Ma non è di questo che vi volevo parlare: sarebbe davvero troppo pesante e troppo poco produttivo affrontare una vicenda che già tutti noi conosciamo bene e che tutti, più o meno, condanniamo. Se per caso c’è qualcuno che non la condanna si faccia qualche domanda.
No, Stefano Cucchi e la sua morte la lasciamo sulla scrivania e quando forse sapremo tutta la verità allora potremmo andare a riprenderla. Fino ad allora non parleremo di ciò. Almeno non io.

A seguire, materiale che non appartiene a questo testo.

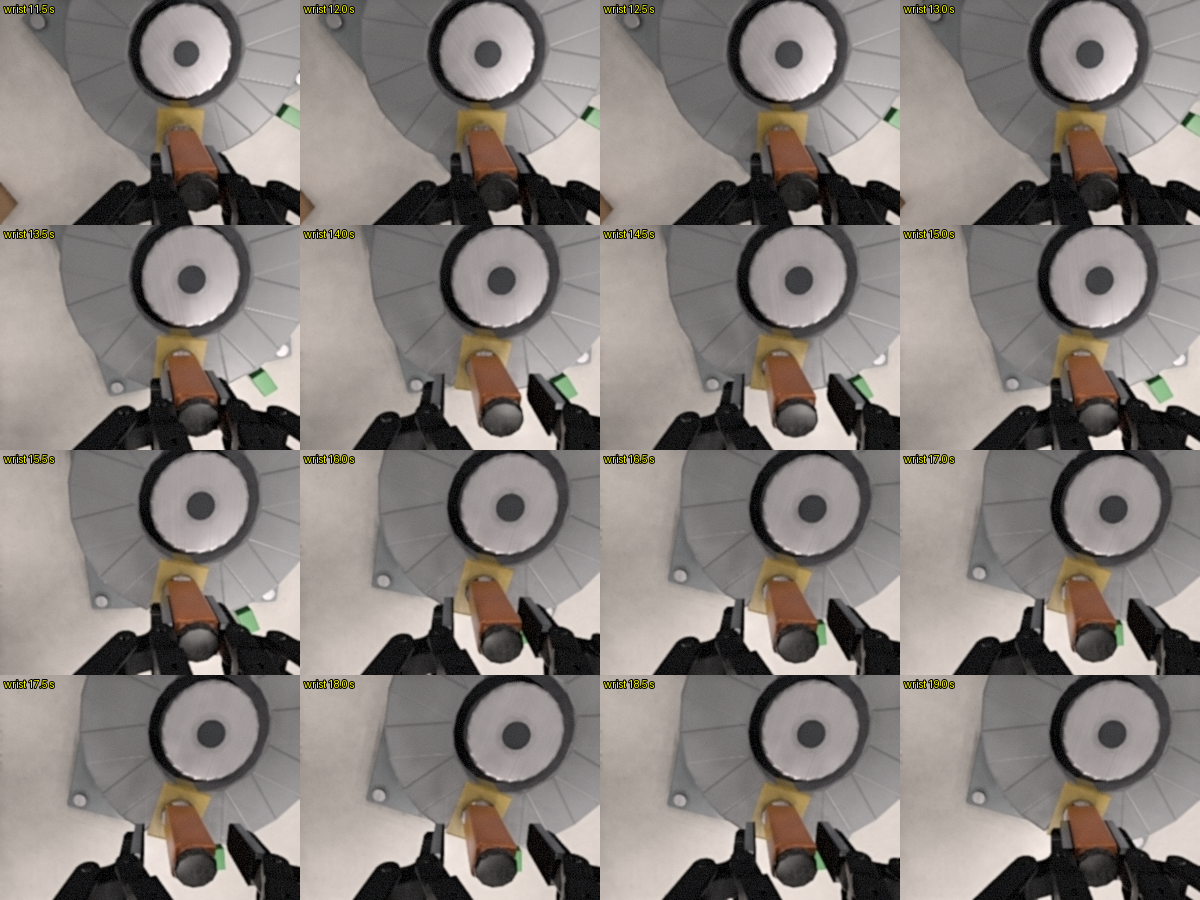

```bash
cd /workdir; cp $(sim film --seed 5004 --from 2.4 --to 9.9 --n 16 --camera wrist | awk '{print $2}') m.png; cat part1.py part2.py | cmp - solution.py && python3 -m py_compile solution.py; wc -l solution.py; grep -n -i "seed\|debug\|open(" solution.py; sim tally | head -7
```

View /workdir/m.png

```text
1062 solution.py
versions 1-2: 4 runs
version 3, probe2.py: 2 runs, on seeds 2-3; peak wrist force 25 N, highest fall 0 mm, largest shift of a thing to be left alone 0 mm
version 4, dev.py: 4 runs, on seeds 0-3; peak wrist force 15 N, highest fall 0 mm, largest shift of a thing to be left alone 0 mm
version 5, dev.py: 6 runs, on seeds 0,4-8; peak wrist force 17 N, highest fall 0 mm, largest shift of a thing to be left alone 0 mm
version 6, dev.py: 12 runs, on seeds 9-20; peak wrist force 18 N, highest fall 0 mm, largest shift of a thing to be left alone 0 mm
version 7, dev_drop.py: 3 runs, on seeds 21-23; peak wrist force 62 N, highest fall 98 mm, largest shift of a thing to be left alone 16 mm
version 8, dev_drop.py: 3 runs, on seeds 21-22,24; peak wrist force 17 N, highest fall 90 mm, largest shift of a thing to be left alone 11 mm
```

Voglio parlarvi di qualcosa che reputo più importante: è risaputo, da tutti, che prima di incontrare qualsiasi cosa ci sia dopo la morta Stefano Cucchi sia stato visto da circa centotrenta persone fra carabinieri, polizia penitenziare, dottori, pm e infermieri. Dal suo stesso padre. Insomma, chi più ne ha più ne metta. E dopo la morte di Stefano è calata una scure su queste centotrenta persone: “hanno ucciso loro Stefano” ha detto qualcuno, “come potevano sapere?” ha detto qualcun altro. Di pareri se ne sono spesi tanti, se non troppi e, inevitabilmente, qualcuno prima dei cinque carabinieri tutt’ora indagati è stato accusato, se non penalmente quantomeno moralmente ed eticamente, come uno degli uccisori di questo ragazzo.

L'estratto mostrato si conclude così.